Сдав наконец перевод, она торопливо вышла из конторы и, перейдя на другую сторону улицы, остановилась под парусиновым навесом у витрины какой-то лавчонки. Еще полчаса назад ей казалось, что, освободившись от этих денег, она освободится и от сознания незаслуженной обиды, смоет с себя всякий след полученного оскорбления. Но этого не случилось, ей вовсе не стало легче оттого, что она порвала последнюю нить, связывавшую ее с Бюиссонье. Она не могла сейчас понять, что с ней происходит. Почему случившееся так ее потрясло?

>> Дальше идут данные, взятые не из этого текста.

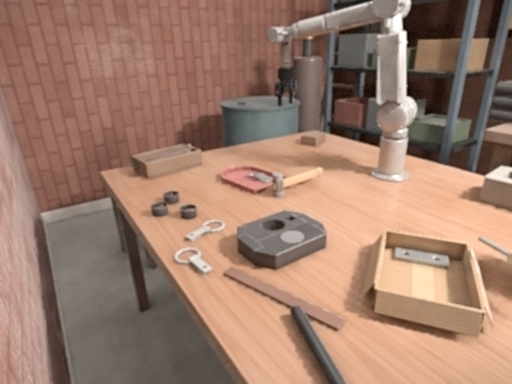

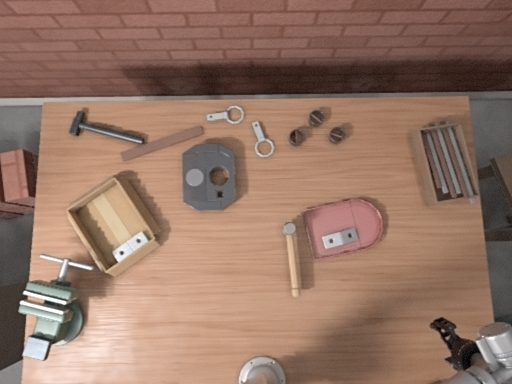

Такси с поднятым красным флажком «свободно» выехало из-за угла медленно, словно и на машину действовал удушливый полуденный зной. Беба подошла к краю тротуара и подняла руку.
— Куда-нибудь в центр, — сказала она шоферу, захлопывая за собой дверцу.
Шофер опустил флажок и выбросил в окно окурок.
— Центр большой, сеньорита, — не оборачиваясь, сказал он лениво, включая скорость.